Kilconnell Friary was founded in 1353 by William O’Kelly, Lord of Hy Many, on the site of an earlier monastery that was built by St. Conall in the 6th century.
The peculiar feature of the church is that the chancel is aligned to the southeast (140°).
The original structure of the church had only a nave and a chancel. The southwest transept and the tower were added later. Many of the pillars in the cloister have masons' marks on them. Masons used to mark their works with a distinctive symbol so to indentify their work and get payed for it.
The friary was suppressed in 1541, but the section of the church was restored in 1604. It was attacked by Cromwell in 1650, but the friars stayed here until the spring of 1691, when the friary was eventually closed.
The northeast wall of the nave has a wonderful tomb with six amazing carvings of saints and a nice canopy in the Flamboyant Gothic style. Above the canopy there are two others carvings of St. Francis of Assisi and St. Laurence.
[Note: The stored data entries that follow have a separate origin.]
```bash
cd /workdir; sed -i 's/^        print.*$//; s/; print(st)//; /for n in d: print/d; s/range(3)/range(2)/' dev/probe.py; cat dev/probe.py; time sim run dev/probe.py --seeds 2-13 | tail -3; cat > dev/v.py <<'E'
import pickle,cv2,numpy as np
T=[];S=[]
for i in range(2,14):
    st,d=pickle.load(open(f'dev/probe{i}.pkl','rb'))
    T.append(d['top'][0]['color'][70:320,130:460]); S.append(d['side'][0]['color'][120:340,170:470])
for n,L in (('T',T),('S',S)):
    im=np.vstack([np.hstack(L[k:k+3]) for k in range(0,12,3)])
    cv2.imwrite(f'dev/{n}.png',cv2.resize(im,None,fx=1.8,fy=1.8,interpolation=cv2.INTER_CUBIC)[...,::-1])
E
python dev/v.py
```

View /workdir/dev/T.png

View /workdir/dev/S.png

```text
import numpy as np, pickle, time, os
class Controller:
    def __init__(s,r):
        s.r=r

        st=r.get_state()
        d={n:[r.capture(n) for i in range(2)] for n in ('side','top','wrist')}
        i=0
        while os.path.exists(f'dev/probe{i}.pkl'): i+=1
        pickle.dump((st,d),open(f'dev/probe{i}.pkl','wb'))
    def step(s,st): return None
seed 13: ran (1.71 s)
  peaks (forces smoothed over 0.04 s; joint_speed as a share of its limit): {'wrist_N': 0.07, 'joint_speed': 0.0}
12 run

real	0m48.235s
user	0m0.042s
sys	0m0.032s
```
Other similar tombs are on the northeast and southwest walls of the nave, but they are less decorated.
The southwest transept has a beautiful three-light traceried southwest window and a southeast chapel with a double piscina.
The central tower is in rather good conditions and has a crenellated top. The ceiling of the tower at the level of the church roof has a ribbed vault and at the bottom of each corbel between the vault and the church walls there's a carved figure, but the most unusual of all is an owl at the west corner.
In the graveyard around and inside the church there are several ancient burials. The oldest one that we found here dates to September 17th, 1667, that is 345 years before our visit.